Ephemeral: lasting a very short time.
Yes, I know, ephemeral is not strictly an emotion. It is relevant nonetheless.
I have a tendency to get mired down in my negative emotions. When what seems like a thousand different things go wrong all at once it gets a little difficult to see past them. The sadness moves in like a summer storm and swallows me whole. Tears fall like rain, my emotions swirl like a twister and my body feels like it's been beaten up by golf-ball sized hail.
But, just like those summer storms that come out of nowhere, a rainbow almost always follows. The storm moves on, the rain stops, the wind dies down and the sun comes out again.
Even though I am living in the middle of the storm right now, I do know that all of this is temporary. Jon is halfway through his incarceration and - whether I let him come home or not - he will once again be here to help me, even if it's just to take these kids for a while so I can get a break.

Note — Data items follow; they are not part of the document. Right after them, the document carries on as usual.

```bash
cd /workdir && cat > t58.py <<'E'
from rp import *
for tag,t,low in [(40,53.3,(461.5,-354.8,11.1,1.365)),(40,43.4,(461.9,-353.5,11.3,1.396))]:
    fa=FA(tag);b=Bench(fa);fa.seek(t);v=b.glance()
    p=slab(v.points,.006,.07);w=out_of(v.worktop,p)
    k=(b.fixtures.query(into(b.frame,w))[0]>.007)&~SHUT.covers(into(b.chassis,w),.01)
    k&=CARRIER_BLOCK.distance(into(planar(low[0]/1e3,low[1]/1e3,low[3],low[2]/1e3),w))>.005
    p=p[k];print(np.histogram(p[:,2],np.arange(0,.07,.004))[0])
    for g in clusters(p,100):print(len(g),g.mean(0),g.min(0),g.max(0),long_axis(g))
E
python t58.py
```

The next court date for "Karla" and her kids is in May - a little over a month from now - and hopefully, her kids will be able to go back with her and the trauma of life with "Etta" will be over. Or, I will be able bodied enough by then that I can take over and they can come and live with me.
And, as ALWAYS, every time I get mired in my own mess, I am reminded that I could have it SO. MUCH. WORSE. I could be homeless. I could be terminally ill instead of chronically ill. I could live in Japan.
As I said in a previous post......IT'S ALL TEMPORARY!
Nothing lasts forever, not even the crap!
3 comments:
So true, so true.
All right! That's an improvement. Things are constantly changing and as my mom always said "This too shall pass" whenever we hit a rough patch.
(I think she took that from the Bible)
We had some pretty dark times when she was a single mom and I was 6 years old. We had very little food, there were several occasions where she would go without food, so we could get gas in the car, etc. she was anorexic. She lived off Chow Mein Crunchy Noodles and Captn Crunch Cereal...if we could afford milk!
REMEMBER: This too shall pass...it got us through those rough patches. :)
Sandi
I love the title with the summation; "hemmoroid cream of the soul". That alone makes me love this blog! I'm stopping by from the "A to Z" challenge and I look forward to reading more from you.